I wanted to continue with the post Getting Unstuck from the beginning of the month. There, I talked about becoming aware of something that is not working for you and then finding the baby steps it takes to make changes and move. Moving can be either a physical endeavor or a mental one; but I don't want to qualify it by saying "moving ahead". Any form of change will have some form of progress or regress or both. Setting a goal can help you to see what you would like to happen. It may take a little longer than you thought to get there, hence the potential for a step backward from time to time. A helpful way to sort through this step is with a pen and paper. Writing down what you want to change and putting it somewhere visible on a daily basis is a reminder, as well as a motivator. Don't know what to write or where to start...it can be as simple as writing down "I'm doing things differently from now on". I did that about 6 years ago at a difficult time in my life and was surprised how well I defended this decision (it was all I could do) and well, now my life is quite different , still with stress, but the kind I have control of now.
Here's a little gem from an article on Buddhism.

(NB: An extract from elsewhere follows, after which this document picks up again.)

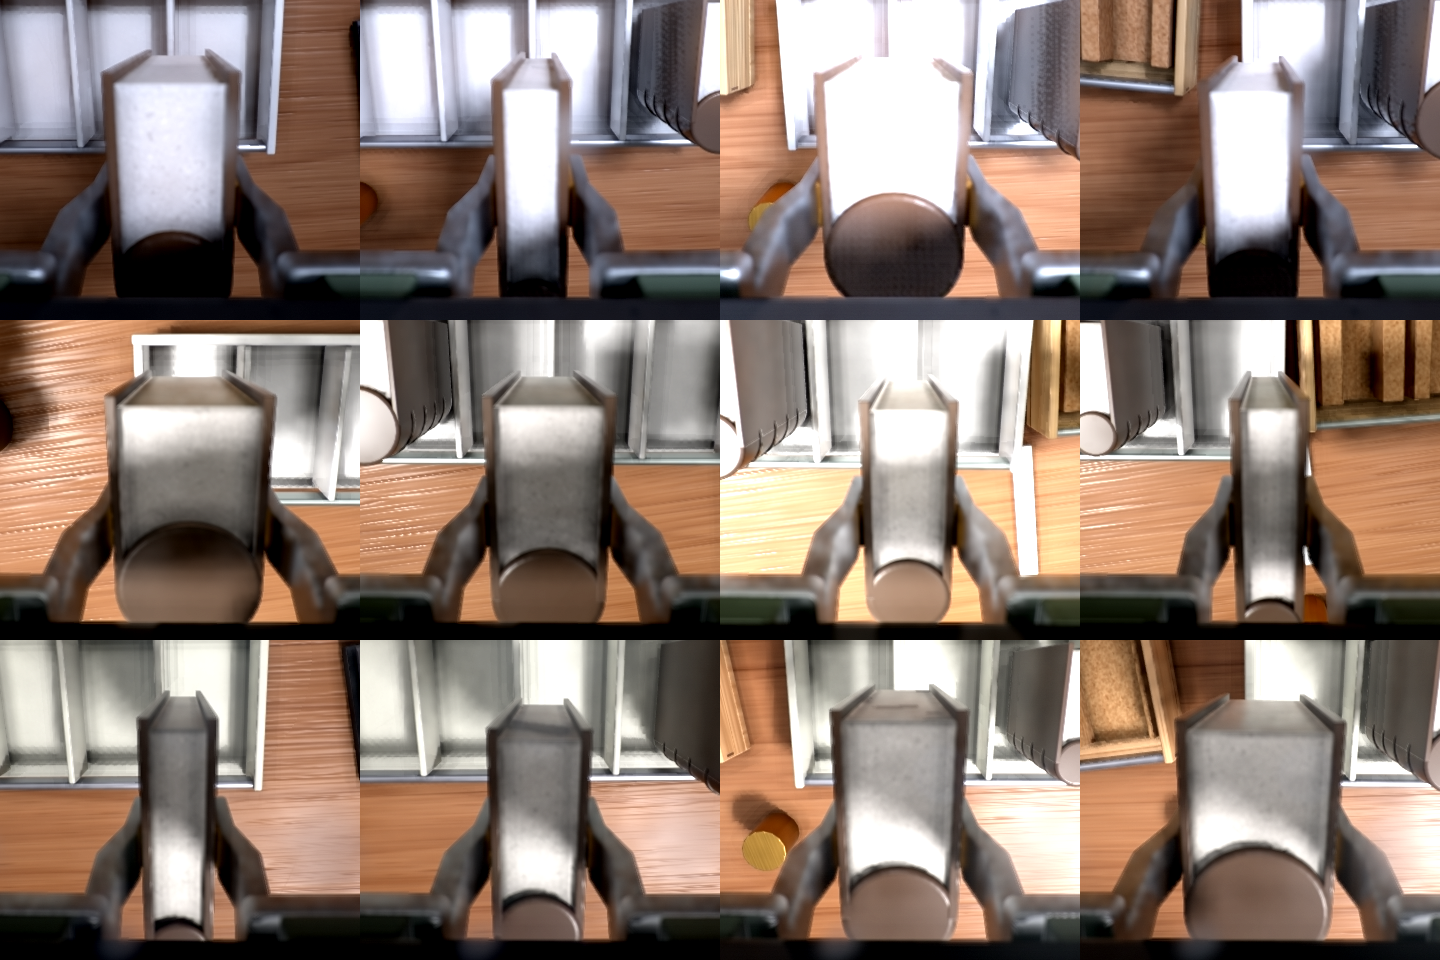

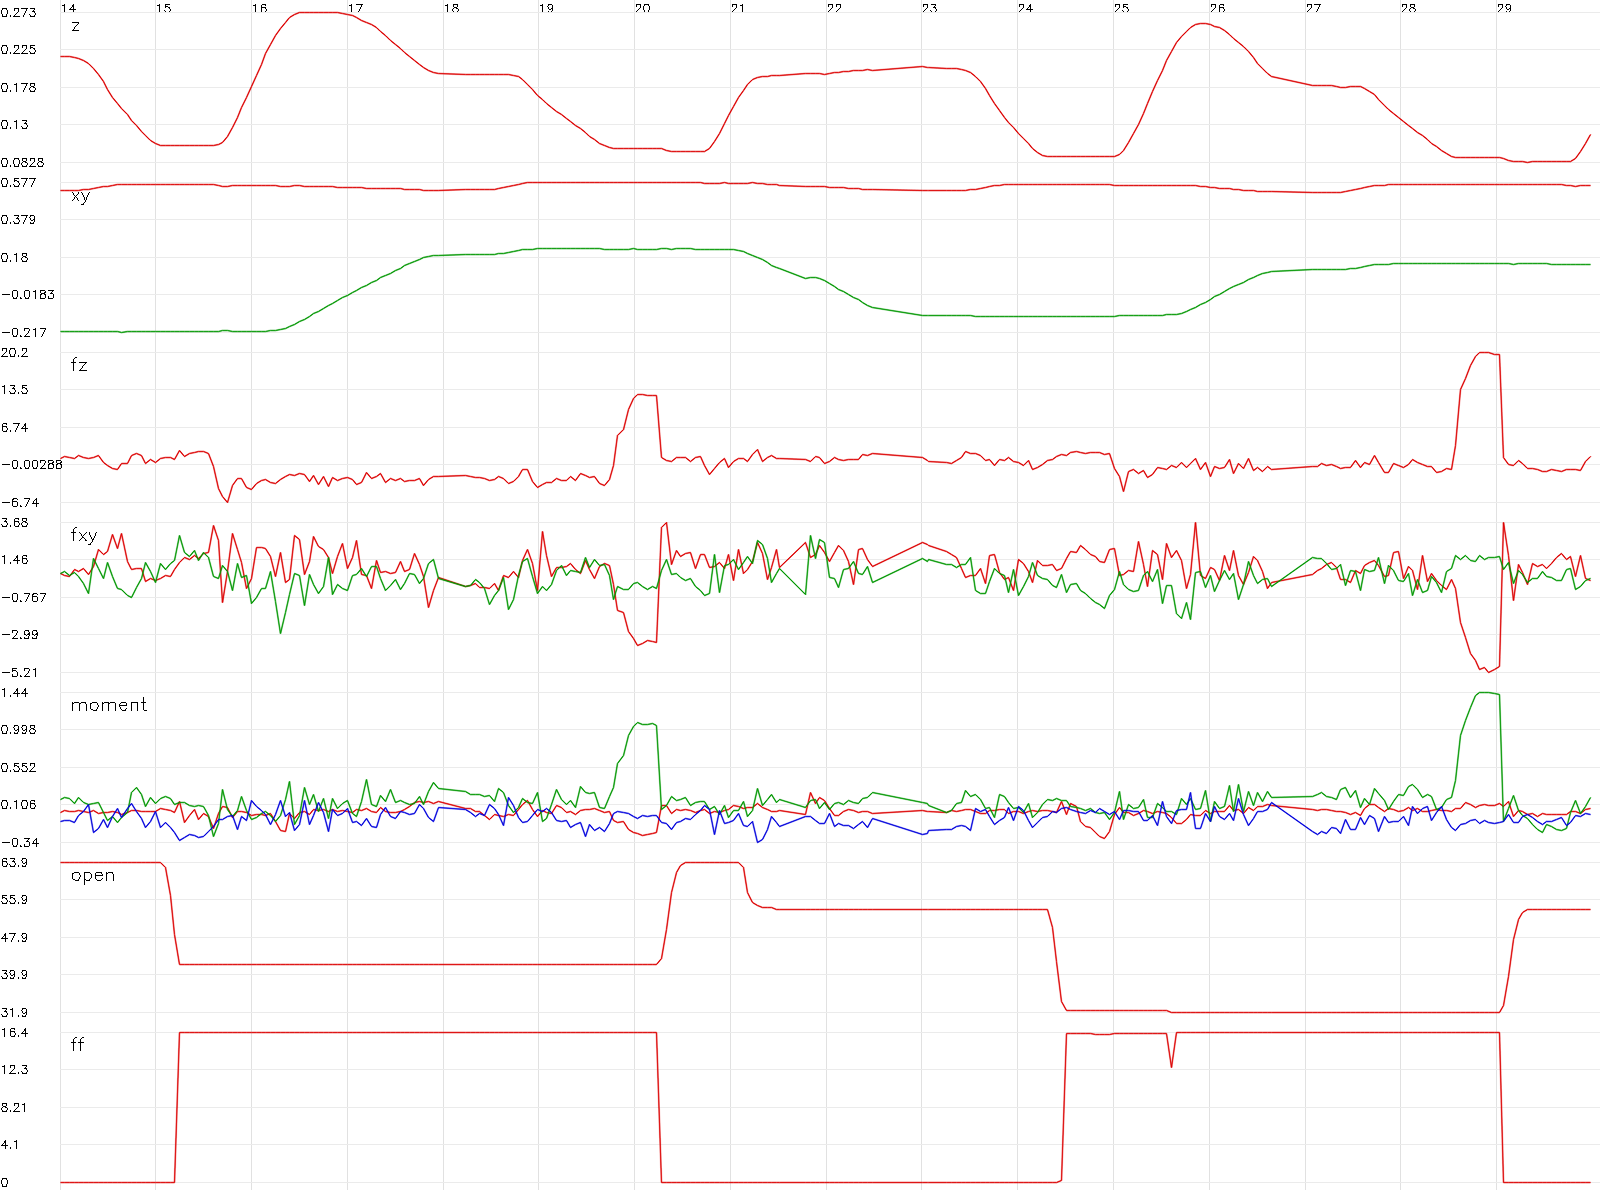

I choose it because of it's relation to food and our thoughts.

In our society, we spend a tremendous amount of energy controlling what goes into our bodies. We obsess about what’s in our food and where it’s grown and how it may or may not be healthy for us. If we are what we eat, we are also what we think. There’s no better metaphor for the thoughts in our brains than the modern supermarket, with aisle after aisle of both useful and superfluous items, various brands of almost exactly the same thing.

The effort of replacing negative thoughts with positive ones is like replacing an enormous bag of potato chips with a fresh peach. Instead of reaching for the thing I usually reach for when I’m ravenously hungry, which will only leave me feeling sluggish and gorged, I could reach for something less immediately desirable that will leave me feeling better in the long run.

I’m not accomplished enough to get out of the supermarket, but I can try to be more discriminating about what I put into the cart—what I chose for myself out of the endless inventory. I can reach for the peach, try as much as possible for the diet of joyful thoughts.